Its walls are lined with stones fitted to form an arch over the cavity and 29 steps lead to a rock floor. The entrance is at the top of the small hill and there are indications of other Iron Age and earlier activity around the site. A flight of stone steps descend to a half-landing where they turn back on themselves and further steps descend to a chamber.
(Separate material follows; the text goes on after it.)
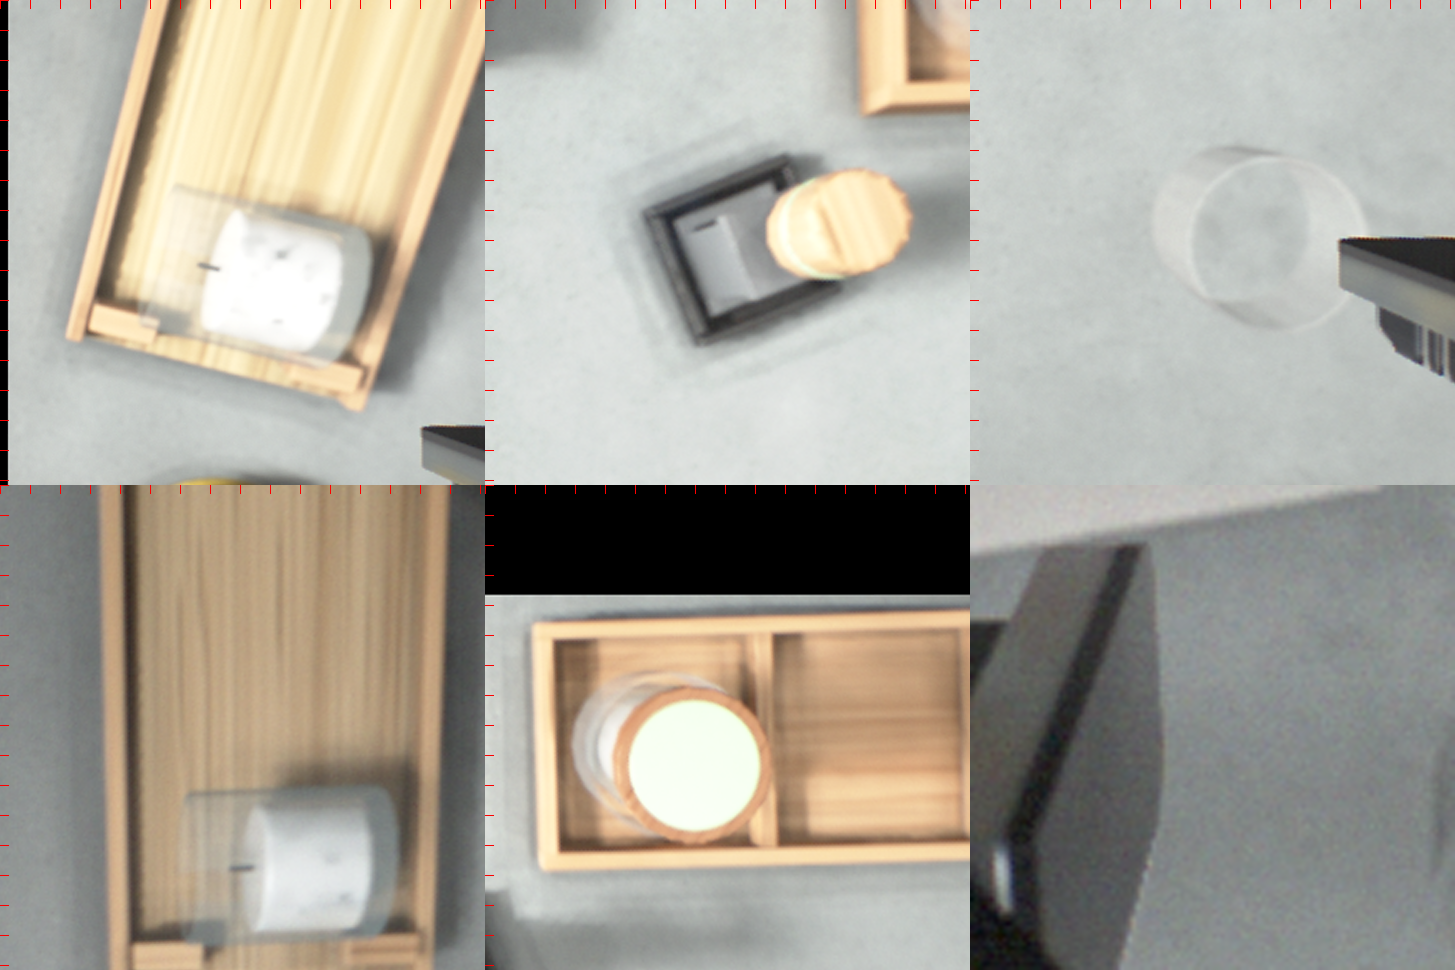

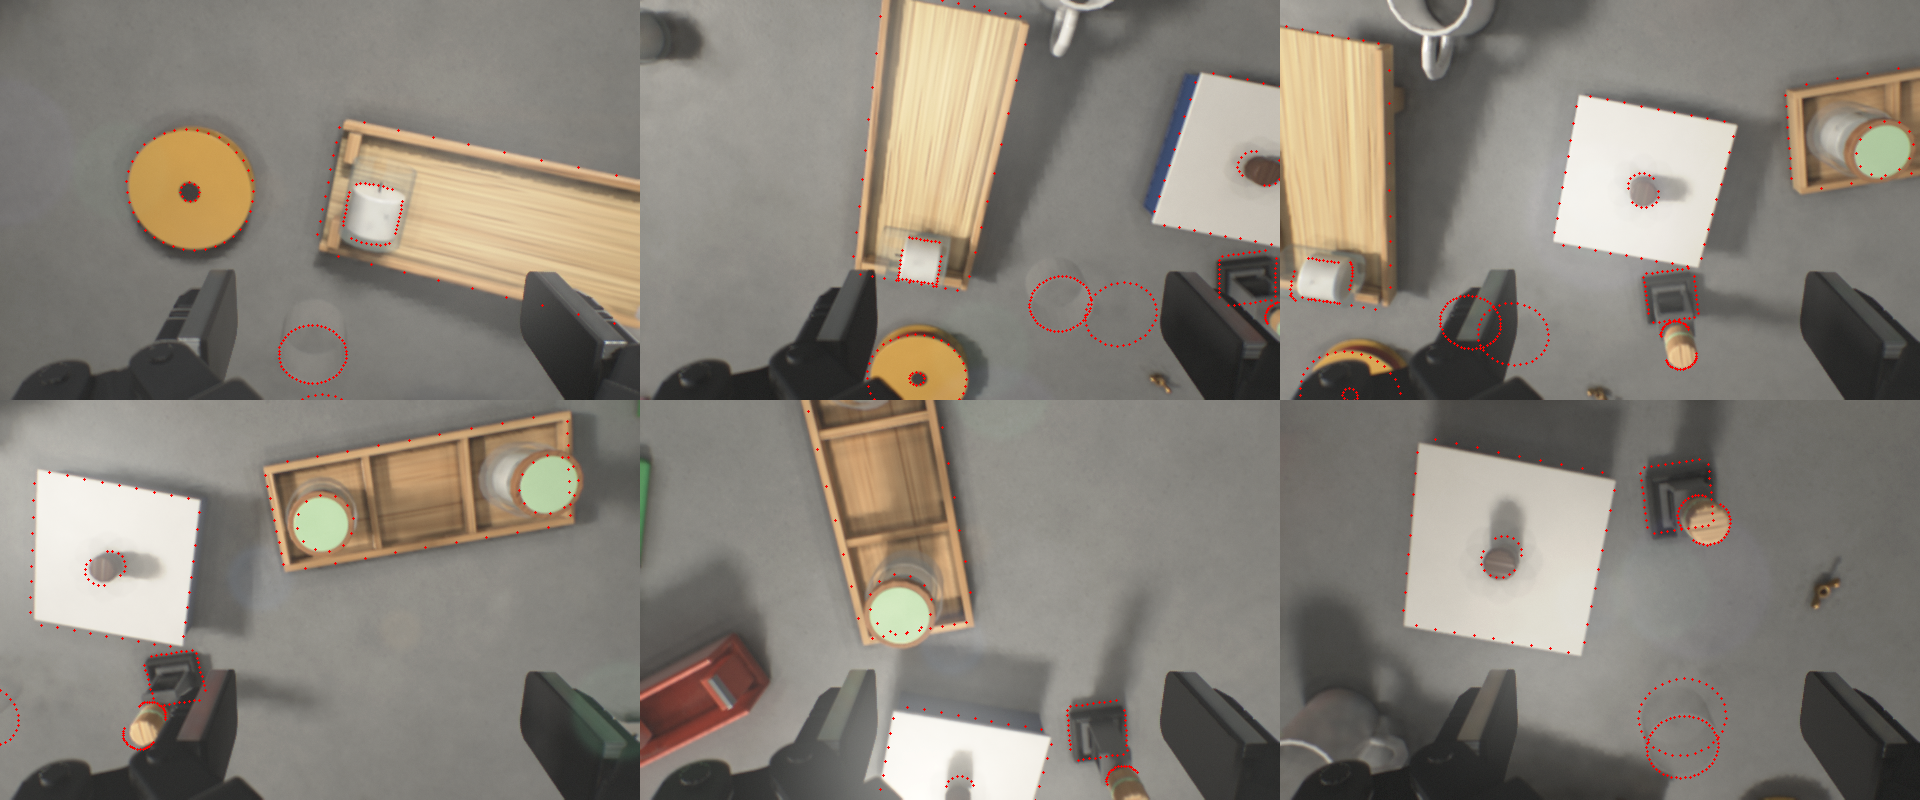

This chamber is only about 1.3 m in diameter but is over four metres high with a corbelled roof. The bottom step into this chamber is 0.9 m high and gives it a cistern-like appearance. At the half-landing two subsidiary chambers/passages open out, one above the other. Most of the structure is lined with beautifully built dry-stone walling.

==Discovery==
It was first explored in 1946 and misidentified as an Iron Age broch. After the 1940s excavations were finished, Mine Howe was covered over and left untouched and nearly forgotten for almost 50 years. Douglas Paterson, a farmer who owned the land at the time, rediscovered the site in 1999. He removed material that had filled in during the intervening years and built a small wooden entrance over the opening. He built stairs leading down into the chamber and allowed visitors inside.

In June 2000, the archaeological television programme Time Team came to Mine Howe to help with further excavations and explore the structure. In order to work out how it had been built, Time Team had a small replica built nearby. Sections of a ditch surrounding the mound were also excavated, along with what was apparently an earthen path allowing visitors access to the site. No firm conclusions have been made about the age or the purpose of Mine Howe.